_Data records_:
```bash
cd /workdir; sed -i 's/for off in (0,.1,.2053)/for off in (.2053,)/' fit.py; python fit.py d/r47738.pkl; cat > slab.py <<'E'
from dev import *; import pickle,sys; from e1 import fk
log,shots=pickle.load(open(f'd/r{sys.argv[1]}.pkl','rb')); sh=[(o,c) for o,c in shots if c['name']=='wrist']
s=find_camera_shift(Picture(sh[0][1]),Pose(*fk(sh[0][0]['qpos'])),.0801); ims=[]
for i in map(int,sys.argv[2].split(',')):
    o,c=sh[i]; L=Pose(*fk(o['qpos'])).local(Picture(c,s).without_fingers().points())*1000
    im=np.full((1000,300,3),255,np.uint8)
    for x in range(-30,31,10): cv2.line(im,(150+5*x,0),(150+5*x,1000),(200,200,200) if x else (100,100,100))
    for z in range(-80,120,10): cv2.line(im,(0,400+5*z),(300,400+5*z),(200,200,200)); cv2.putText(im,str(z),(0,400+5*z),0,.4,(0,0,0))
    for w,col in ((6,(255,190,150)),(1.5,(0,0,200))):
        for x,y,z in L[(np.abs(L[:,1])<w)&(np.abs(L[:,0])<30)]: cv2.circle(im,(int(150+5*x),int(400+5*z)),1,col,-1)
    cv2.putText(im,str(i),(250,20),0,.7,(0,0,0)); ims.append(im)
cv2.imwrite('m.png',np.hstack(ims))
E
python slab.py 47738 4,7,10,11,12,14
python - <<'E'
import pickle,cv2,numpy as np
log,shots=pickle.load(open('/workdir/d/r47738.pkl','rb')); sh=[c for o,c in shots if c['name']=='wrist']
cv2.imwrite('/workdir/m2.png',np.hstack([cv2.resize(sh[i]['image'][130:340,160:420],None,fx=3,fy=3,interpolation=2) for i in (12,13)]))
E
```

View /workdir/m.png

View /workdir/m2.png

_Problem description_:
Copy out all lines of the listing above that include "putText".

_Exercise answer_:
    for z in range(-80,120,10): cv2.line(im,(0,400+5*z),(300,400+5*z),(200,200,200)); cv2.putText(im,str(z),(0,400+5*z),0,.4,(0,0,0))
    cv2.putText(im,str(i),(250,20),0,.7,(0,0,0)); ims.append(im)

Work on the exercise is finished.